Posted by KennyDap on 24 September 2025 in English.

This is the story of how I mapped the islands off the west coast of the Korean Peninsula. The story began on July 24th (two months ago). I thought long and hard about what mark I should leave on cartography, what was within my capabilities? And the task that seemed feasible to me was to map the islands of South Korea. TTheir number is limited, and the territory between them is much smaller than on the mainland. So, I realized it was a realistic task. All that remained was to find a way to start. I needed not the smallest, but not the largest island either, something that would be a great start. And so I selected the islands of the 영흥면: 영흥도, 선재도, 측도, 부도 and about a dozen more less significant ones.

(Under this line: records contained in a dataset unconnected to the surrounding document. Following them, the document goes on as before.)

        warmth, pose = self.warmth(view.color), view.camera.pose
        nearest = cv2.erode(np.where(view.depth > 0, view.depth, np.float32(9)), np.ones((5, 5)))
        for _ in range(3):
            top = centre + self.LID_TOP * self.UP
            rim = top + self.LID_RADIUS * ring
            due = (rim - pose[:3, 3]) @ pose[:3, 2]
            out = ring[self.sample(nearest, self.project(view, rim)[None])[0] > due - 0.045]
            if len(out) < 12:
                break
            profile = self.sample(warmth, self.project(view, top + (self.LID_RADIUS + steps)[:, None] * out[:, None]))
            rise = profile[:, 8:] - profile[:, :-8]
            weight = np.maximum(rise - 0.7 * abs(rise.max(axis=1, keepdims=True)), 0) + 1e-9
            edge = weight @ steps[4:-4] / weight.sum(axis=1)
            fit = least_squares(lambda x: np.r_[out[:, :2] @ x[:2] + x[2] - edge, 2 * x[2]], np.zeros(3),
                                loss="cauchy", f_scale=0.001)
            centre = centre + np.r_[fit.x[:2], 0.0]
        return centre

I did all the work using an ID editor. My skills at the beginning were extremely mediocre, but I learned a lot along the way.

선재도 Island

Unfortunately, when I started working on the islands, I didn’t realize I’d have to write a report in the future. So I didn’t think to save an image of how the area was mapped before my intervention. Regardless, I got the job done surprisingly quickly.

To the west of 선재도 lies 측도 Island. It’s popularly known as one of the Moses Islands. The western coast of the Korean Peninsula is quite shallow, so the appearance of the area is significantly affected by the tides. Twice a day, when the tide goes out, a hiking trail opens to 측도 Island. Locals like to challenge themselves to walk the trail to the island and back before the tide comes in.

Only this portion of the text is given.